2. Determine partial pressures of H2S and CO2 in the feed sour gas and assume an appropriate temperature for the rich amine stream.

3. Calculate the rich amine loading using either experimental data and charts or a computer calculation. Some experimental data are available in the literature or simulation software may be used. EzSweet software, developed for amine gas sweetening processes, can estimate solution loadings in equilibrium with acid gases.3

Corrosion due to high acid-gas loading is a limitation to consider, especially in spilt-flow processes in which inlet sour gas contains large amounts of acid gases.4 5 In our study, the maximum allowable loading is 0.5 mole H2S /mole amine for the RPC and Okotoks gas-treating plants. This value is from the plant operating guidelines.

Maximum loading should otherwise be at the discretion of the designer to avoid corrosion problems during operation.

4. Calculate the total amount of H2S and CO2 that must be removed from natural gas. A good assumption is that all of the acid gases will be absorbed. For example, for primary and secondary amines, there is a trace residual amount of CO2 and H2S in the sweet gas. But we can neglect this amount because no major differences in the results occur.

5. Divide H2S and CO2 rates by the loading of these compounds and determine the amount of necessary amine for absorbing acid gases.

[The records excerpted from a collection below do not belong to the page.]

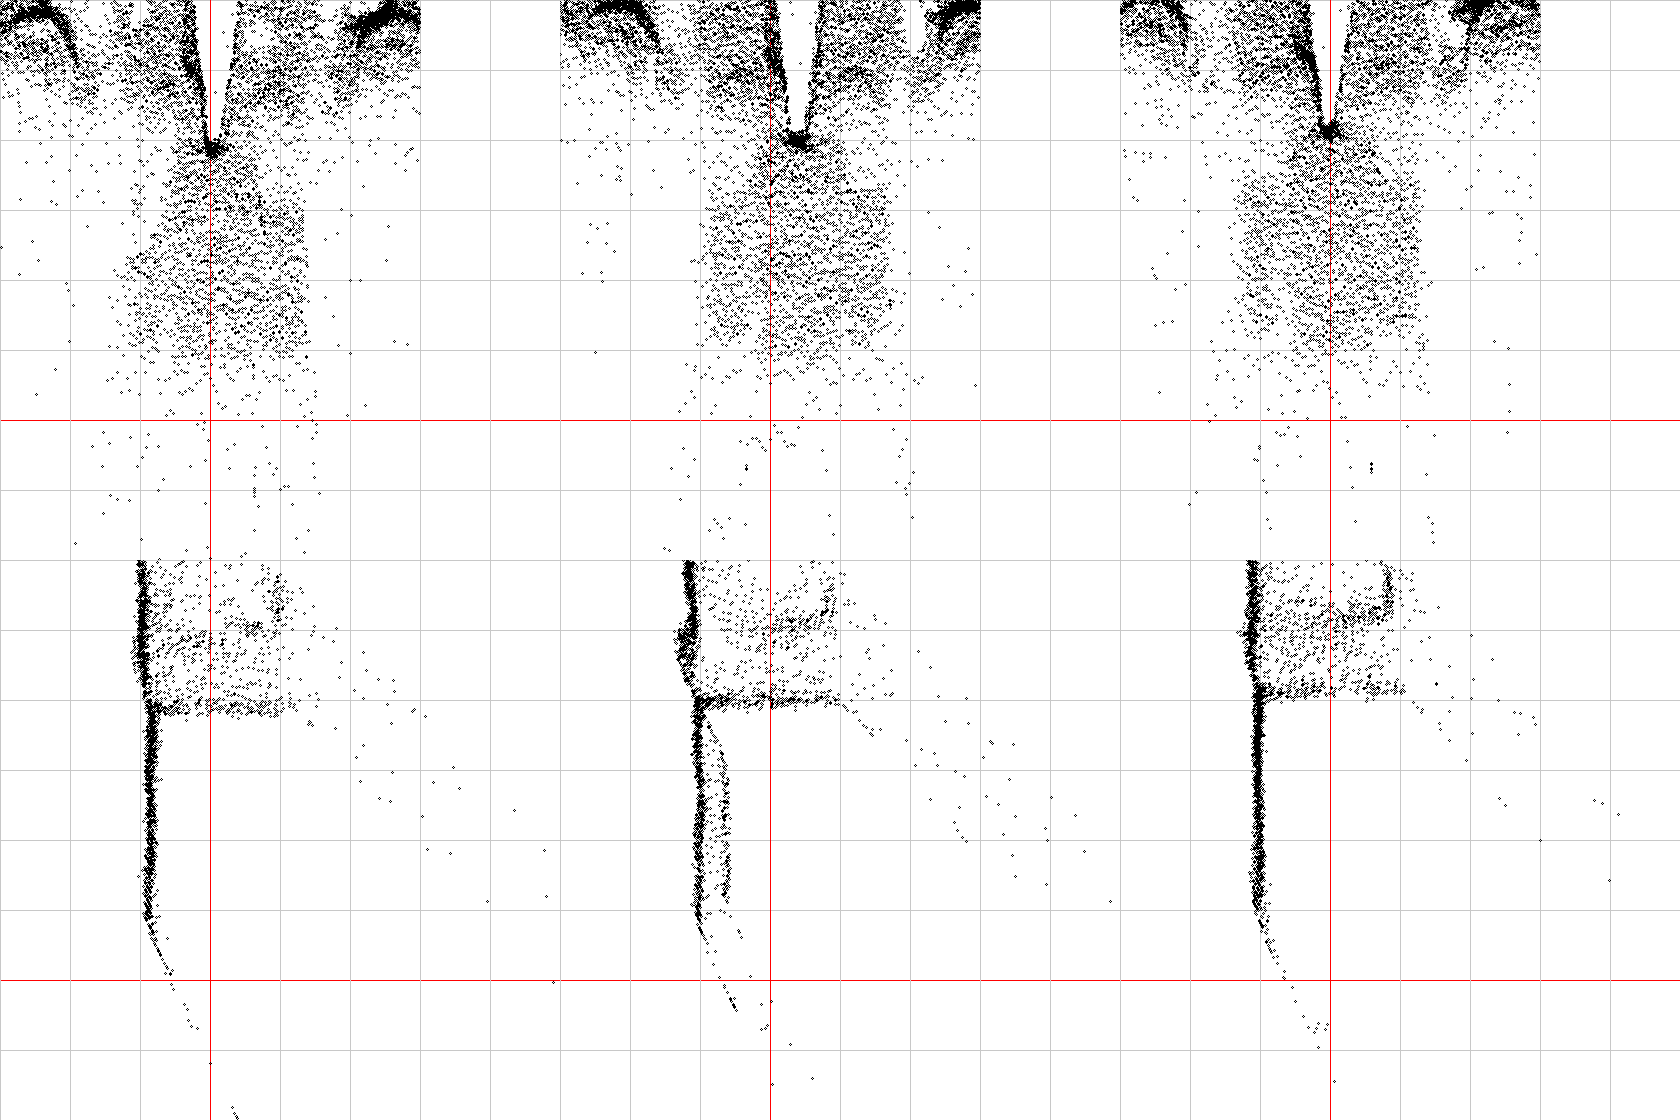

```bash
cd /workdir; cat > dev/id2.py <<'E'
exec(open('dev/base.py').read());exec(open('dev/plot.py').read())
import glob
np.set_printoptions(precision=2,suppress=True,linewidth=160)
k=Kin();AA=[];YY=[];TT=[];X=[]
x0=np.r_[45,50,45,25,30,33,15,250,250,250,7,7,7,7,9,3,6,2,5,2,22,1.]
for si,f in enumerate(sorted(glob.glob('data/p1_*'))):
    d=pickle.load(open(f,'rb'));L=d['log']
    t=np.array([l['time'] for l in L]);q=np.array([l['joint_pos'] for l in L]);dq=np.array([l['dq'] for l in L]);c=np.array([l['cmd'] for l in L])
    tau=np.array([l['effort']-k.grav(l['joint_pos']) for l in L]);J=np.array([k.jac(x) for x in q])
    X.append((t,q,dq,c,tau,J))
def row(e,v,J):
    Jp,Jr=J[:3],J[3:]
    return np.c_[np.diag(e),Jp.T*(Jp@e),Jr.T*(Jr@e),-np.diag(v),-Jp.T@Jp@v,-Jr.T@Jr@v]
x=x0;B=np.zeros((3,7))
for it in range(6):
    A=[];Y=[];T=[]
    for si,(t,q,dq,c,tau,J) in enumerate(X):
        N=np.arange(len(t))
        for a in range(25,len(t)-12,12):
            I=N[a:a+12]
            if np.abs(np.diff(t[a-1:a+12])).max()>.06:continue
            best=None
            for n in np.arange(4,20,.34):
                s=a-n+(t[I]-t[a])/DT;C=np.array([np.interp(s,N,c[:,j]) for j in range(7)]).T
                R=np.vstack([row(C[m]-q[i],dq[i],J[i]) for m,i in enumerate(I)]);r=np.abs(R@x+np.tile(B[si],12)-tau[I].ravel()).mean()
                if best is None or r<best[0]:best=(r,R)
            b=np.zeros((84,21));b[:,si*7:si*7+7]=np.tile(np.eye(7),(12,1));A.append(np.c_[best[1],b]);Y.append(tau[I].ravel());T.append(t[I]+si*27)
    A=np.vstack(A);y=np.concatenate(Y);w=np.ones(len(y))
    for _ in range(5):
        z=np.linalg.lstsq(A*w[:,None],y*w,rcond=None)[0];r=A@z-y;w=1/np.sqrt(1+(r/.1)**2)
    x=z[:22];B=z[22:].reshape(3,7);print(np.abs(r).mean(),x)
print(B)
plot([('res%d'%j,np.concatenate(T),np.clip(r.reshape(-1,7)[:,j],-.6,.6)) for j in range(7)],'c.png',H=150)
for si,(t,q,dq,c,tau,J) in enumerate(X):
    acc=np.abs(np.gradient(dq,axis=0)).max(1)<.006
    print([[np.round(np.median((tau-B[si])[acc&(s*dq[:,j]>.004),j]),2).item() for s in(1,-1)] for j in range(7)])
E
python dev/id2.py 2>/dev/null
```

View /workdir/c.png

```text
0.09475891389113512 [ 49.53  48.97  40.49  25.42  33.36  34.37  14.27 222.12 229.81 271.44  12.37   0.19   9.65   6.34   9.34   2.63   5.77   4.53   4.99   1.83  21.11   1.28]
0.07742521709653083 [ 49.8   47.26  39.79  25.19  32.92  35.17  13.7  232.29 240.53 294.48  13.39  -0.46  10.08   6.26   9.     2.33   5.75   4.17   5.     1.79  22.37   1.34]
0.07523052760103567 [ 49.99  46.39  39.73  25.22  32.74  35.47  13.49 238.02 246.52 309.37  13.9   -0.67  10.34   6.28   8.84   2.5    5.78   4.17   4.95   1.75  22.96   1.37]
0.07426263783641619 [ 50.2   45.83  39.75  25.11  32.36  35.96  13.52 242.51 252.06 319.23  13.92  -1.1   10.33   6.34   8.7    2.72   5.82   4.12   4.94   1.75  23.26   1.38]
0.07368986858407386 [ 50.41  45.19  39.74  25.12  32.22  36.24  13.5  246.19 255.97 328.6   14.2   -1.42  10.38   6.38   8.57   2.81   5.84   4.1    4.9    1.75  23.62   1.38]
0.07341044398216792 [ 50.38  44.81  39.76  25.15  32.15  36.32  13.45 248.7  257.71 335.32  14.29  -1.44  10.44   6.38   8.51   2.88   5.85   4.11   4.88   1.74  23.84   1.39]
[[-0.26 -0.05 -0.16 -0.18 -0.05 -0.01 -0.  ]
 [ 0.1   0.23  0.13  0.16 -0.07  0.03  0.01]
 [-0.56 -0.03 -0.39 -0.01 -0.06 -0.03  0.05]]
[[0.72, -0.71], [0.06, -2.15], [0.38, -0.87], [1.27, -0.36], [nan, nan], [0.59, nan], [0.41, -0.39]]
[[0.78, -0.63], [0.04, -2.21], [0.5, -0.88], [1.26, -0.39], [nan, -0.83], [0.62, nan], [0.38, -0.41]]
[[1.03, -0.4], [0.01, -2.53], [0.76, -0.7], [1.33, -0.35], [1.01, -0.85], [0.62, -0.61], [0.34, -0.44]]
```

6. Perform an energy balance around the absorber or use a simulation program to recheck the assumed temperature of rich amine. This is important for calculating the loading of acid gases. If the difference is not small enough, repeat the second step.

Shortcut method

The most important part of this procedure is dividing the absorber into two separate columns (Fig. 9). Liquid from the top section enters the lower section and vapor from the lower section enters the top section.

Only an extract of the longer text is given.